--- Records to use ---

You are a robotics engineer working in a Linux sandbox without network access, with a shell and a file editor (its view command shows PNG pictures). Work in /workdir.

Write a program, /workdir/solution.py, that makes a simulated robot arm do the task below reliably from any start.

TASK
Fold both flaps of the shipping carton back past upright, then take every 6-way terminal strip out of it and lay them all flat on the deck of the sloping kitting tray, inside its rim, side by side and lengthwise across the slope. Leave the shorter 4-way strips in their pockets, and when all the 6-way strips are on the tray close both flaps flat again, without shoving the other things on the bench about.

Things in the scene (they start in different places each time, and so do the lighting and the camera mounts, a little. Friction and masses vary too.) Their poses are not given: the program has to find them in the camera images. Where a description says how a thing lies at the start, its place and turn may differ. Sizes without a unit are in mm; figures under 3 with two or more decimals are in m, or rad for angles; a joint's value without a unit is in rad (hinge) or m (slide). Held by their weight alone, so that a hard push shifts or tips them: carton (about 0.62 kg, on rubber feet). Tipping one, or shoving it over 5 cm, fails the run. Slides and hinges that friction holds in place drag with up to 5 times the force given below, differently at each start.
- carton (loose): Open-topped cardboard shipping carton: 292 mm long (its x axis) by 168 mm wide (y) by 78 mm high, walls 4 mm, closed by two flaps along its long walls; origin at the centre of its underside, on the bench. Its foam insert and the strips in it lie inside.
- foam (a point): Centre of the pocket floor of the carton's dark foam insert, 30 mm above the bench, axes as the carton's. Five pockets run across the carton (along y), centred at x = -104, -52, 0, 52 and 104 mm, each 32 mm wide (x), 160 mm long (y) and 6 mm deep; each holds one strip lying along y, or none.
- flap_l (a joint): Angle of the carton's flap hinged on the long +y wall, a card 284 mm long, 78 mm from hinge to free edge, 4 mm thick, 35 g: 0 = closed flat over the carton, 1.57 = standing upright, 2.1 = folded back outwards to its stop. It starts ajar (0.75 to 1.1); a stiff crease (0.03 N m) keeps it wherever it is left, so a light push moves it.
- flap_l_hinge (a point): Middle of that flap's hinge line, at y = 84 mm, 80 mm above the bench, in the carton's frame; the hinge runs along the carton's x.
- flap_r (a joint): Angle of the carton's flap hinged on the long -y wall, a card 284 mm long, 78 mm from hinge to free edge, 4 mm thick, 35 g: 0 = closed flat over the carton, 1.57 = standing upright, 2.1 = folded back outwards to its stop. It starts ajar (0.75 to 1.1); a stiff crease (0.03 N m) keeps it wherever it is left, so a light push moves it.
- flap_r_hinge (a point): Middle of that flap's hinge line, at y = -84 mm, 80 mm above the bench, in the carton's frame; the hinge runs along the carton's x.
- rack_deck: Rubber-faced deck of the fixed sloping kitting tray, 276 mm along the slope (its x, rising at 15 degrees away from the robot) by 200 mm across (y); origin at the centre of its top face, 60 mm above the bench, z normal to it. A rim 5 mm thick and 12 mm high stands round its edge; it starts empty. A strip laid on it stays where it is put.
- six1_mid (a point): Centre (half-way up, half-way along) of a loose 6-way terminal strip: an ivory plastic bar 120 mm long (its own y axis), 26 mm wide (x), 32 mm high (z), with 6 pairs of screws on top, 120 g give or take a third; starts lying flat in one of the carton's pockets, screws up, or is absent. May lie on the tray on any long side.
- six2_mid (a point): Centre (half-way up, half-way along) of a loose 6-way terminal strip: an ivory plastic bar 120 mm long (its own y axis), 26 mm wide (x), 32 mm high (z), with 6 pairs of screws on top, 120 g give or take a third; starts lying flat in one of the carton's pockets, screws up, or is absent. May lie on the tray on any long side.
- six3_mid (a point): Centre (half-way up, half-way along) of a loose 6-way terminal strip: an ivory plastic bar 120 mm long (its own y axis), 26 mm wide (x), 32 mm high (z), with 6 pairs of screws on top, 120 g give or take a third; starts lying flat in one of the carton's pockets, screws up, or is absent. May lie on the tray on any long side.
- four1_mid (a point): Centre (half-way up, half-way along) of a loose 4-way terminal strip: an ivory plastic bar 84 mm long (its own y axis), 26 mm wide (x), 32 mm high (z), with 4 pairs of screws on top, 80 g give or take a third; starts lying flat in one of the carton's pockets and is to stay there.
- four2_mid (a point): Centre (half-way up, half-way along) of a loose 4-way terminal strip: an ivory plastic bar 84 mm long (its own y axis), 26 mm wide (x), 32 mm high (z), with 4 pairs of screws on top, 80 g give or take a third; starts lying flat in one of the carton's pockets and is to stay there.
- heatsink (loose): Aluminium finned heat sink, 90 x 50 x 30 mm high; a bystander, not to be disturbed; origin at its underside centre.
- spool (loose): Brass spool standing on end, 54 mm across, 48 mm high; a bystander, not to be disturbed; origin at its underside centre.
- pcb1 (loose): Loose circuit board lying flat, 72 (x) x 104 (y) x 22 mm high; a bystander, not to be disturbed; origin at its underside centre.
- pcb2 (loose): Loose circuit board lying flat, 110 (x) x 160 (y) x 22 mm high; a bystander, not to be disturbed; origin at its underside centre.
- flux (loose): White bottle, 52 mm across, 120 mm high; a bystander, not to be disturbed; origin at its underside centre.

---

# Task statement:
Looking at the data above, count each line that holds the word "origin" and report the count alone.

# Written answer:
7